In this article I take the concept forward with a Java runtime environment and service registration and discovery using Consul.
The concept is built on Docker's ability to use multiple volume containers per application container. This allows the container to have a mix of different executables available and provide a specialized, minimal runtime for a specific application like Jetty.
I present an example which runs Consul for service registration and discovery in all containers, a Node.js-based hello world application, a Java-based hello world application on Jetty and cAdvisor for container monitoring. The set-up can be run with Weave-based networking with static internal IP addresses or without it.
The concept is built in three parts:
- Fileboxes containing the executables and runtime environments. The source code can be found from github at https://github.com/SirIle/fileboxes.

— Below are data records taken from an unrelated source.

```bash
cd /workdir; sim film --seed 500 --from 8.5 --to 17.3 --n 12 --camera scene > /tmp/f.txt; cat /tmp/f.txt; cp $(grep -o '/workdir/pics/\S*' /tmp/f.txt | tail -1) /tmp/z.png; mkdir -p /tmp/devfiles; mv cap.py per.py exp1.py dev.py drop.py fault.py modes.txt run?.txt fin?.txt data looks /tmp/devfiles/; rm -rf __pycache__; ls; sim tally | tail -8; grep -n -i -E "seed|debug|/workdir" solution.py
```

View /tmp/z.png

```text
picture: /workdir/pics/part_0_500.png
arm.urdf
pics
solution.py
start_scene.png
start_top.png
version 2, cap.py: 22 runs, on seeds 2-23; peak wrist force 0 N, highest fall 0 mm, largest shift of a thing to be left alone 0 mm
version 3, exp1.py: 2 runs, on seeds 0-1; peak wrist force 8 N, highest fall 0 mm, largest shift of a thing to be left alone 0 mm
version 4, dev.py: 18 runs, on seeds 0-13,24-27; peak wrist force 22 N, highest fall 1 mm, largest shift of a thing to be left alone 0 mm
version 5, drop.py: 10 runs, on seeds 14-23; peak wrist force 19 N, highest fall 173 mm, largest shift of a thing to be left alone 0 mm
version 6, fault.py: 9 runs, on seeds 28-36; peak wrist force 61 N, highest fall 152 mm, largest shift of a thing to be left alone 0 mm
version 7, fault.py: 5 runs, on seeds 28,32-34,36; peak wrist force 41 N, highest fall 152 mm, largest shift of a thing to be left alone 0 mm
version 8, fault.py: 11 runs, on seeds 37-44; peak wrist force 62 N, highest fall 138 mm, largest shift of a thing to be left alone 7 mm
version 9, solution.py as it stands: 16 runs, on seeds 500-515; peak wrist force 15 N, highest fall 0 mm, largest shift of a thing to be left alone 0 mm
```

- Microboxes setting up the application containers with everything linked into place. The source code can be found from https://github.com/SirIle/microboxes.
- Microtestboxes containing the actual applications for the demo and runit configuration extending the microboxes. The source code is available at https://github.com/SirIle/microtestboxes.
This image shows how the application containers are built by extending containers. It also shows which fileboxes are needed for the application containers to work and which ports are exposed.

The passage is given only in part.